Reshmi Ramdhony et Roselyne-Aseema Lanfray se connaissent depuis 12 ans et ont eu un parcours commun dans la méditation. La première a vécu 9 ans en Inde et y a effectué 21 voyages depuis 1975, surtout pour des raisons professionnelles liées au Mahatma Gandhi Institute (MGI) de Moka ; également pour des initiations à l’Ayurveda, à la naturopathie, au Vaastu Shastra, à l’archéologie, la culture et la civilisation de l’Inde antique, ainsi que pour y suivre le Buddhist trail. La seconde, ex-journaliste, fondatrice et animatrice d’Osho Arunachala Ashram, à Moka, a foulé le sol de l’Inde pour la première fois en 1991 et en est actuellement à son 11e séjour, d’abord à l’ashram de Sri Ramana Maharshi, au pied de la montagne de Shiva à Tiruvanamalai (Tamil Nadu), puis à la Kumbh Mela d’Allahabad (Uttar Pradesh), dans la sangha internationale de Sri Prem Baba, satguru d’origine brésilienne. Profondément touchées par cette terre de paradoxes qui les a marquées, toutes deux ne sont pas revenues les mêmes après leurs pérégrinations dans le sous-continent. Reshmi et Roselyne-Aseema nous livrent, ici, un témoignage poignant de leur rencontre avec l’Inde.
Le rayonnement de l’Inde à travers le globe n’est pas seulement dû à Bollywood ou au fait que le sous-continent soit un géant économique en marche, mais aussi à la civilisation de l’Indus — Saraswati où ont fleuri l’ancienne culture védique, l’Inde savante – qui a notamment offert au monde le Zéro, l’astrologie, le Sa Re Ga Ma Pa Dha Ni Sa et le Kama Sutra —, l’héritage moghol ainsi que les philosophies spirituelles les plus diverses de grands Maîtres.
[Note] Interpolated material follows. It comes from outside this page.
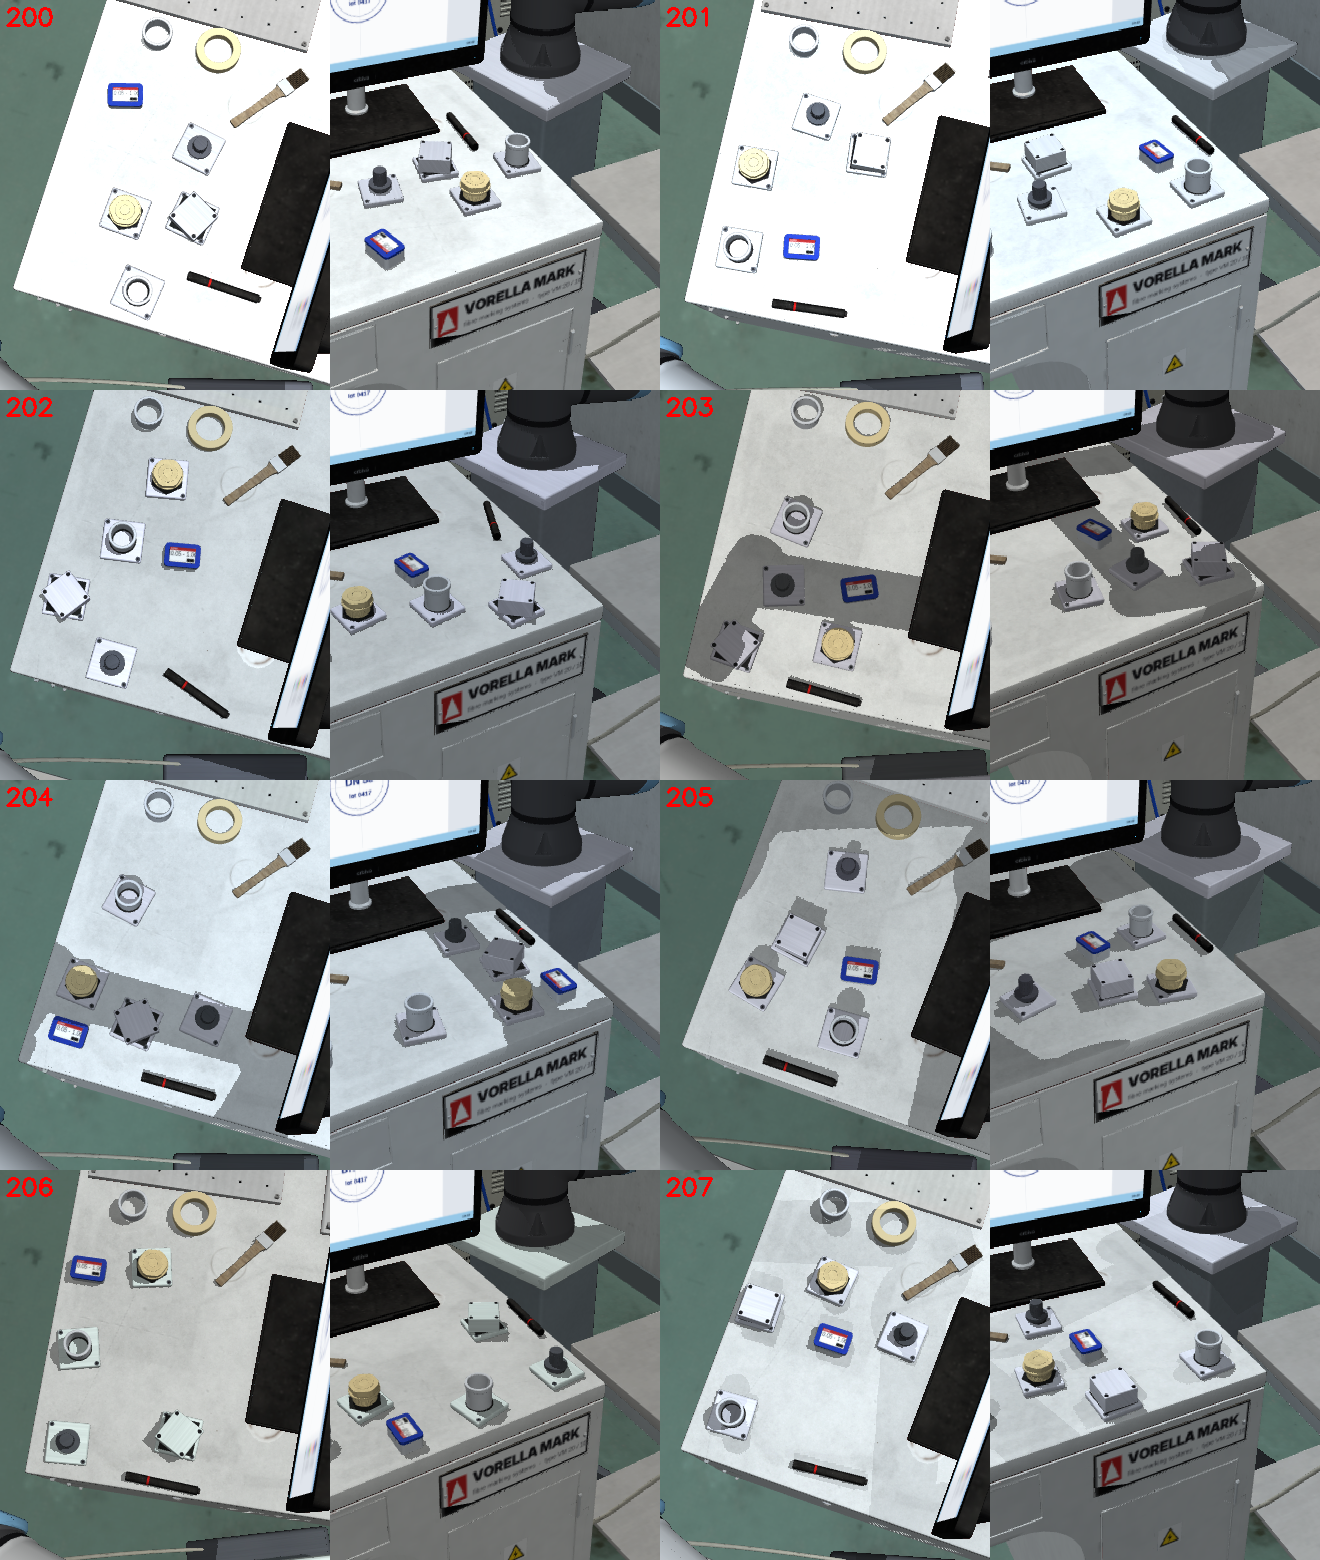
Dans ce pays multicolore, multilingue et multireligieux, je deviens UN parce que mon âme se connecte à l’Inde ancienne et à la conscience éveillée des grands chercheurs de Vérité et des Sages. Mon identité n’est pas édictée par ma naissance, mon âge, mon éducation ou mes appartenances ; elle trouve sa réelle dimension dans cette source qui coule depuis la nuit des temps. C’est une fontaine de jouvence intarissable.
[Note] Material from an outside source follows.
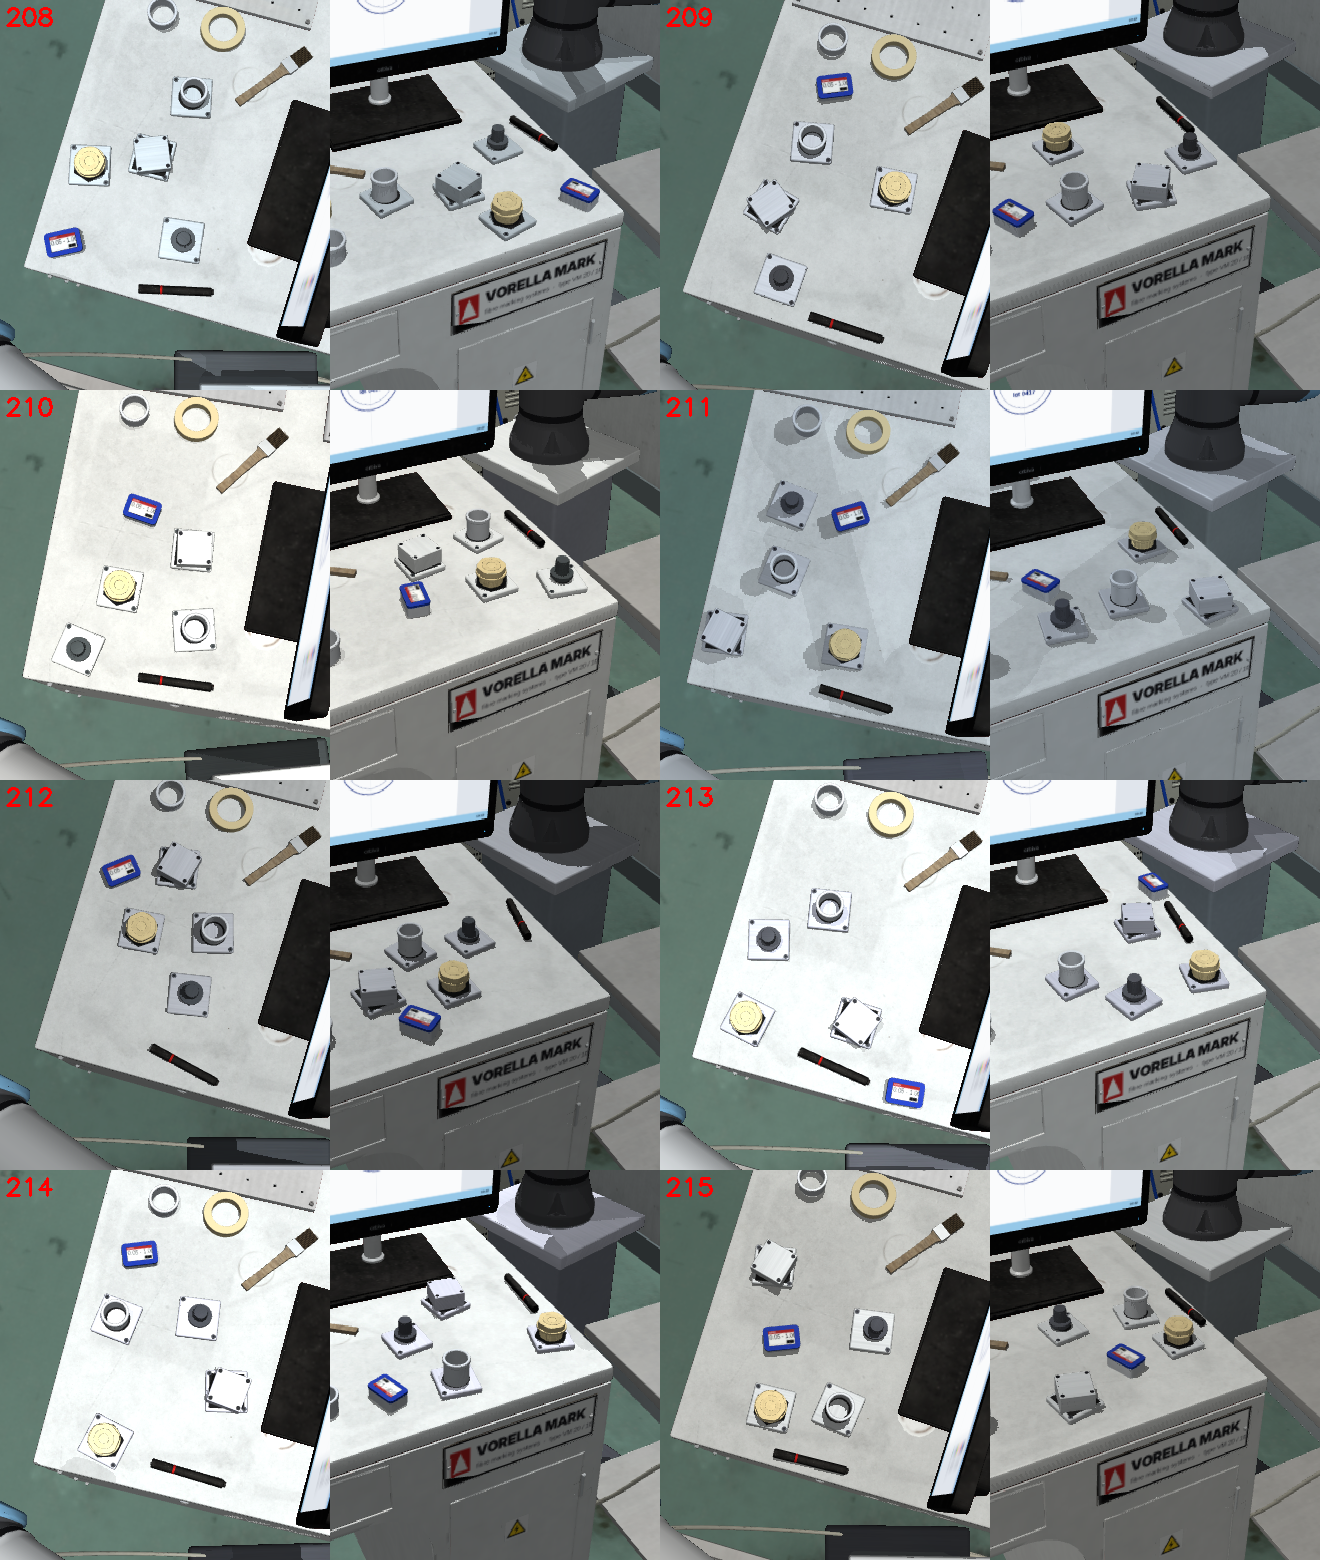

Aujourd’hui, le monde court après les plaisirs sensuels, la consommation effrénée et la satisfaction immédiate du désir, même si le prix à payer consiste à sacrifier son âme et de belles relations humaines. Ayant été élevée à l’occidentale, je suis, certes, influencée par ce train de vie. Cependant, ma conscience étant liée à l’Inde et à certaines de ses valeurs fondamentales — telle celle du karma que l’on retrouve dans la Bhagavad Gita, celles de l’amour et de la non-violence prêchées par Gandhi, ainsi que celle de l’observation du Soi, cette vigilance constante prônée par la méditation —, j’aspire au sens de la vie et à la réalisation spirituelle.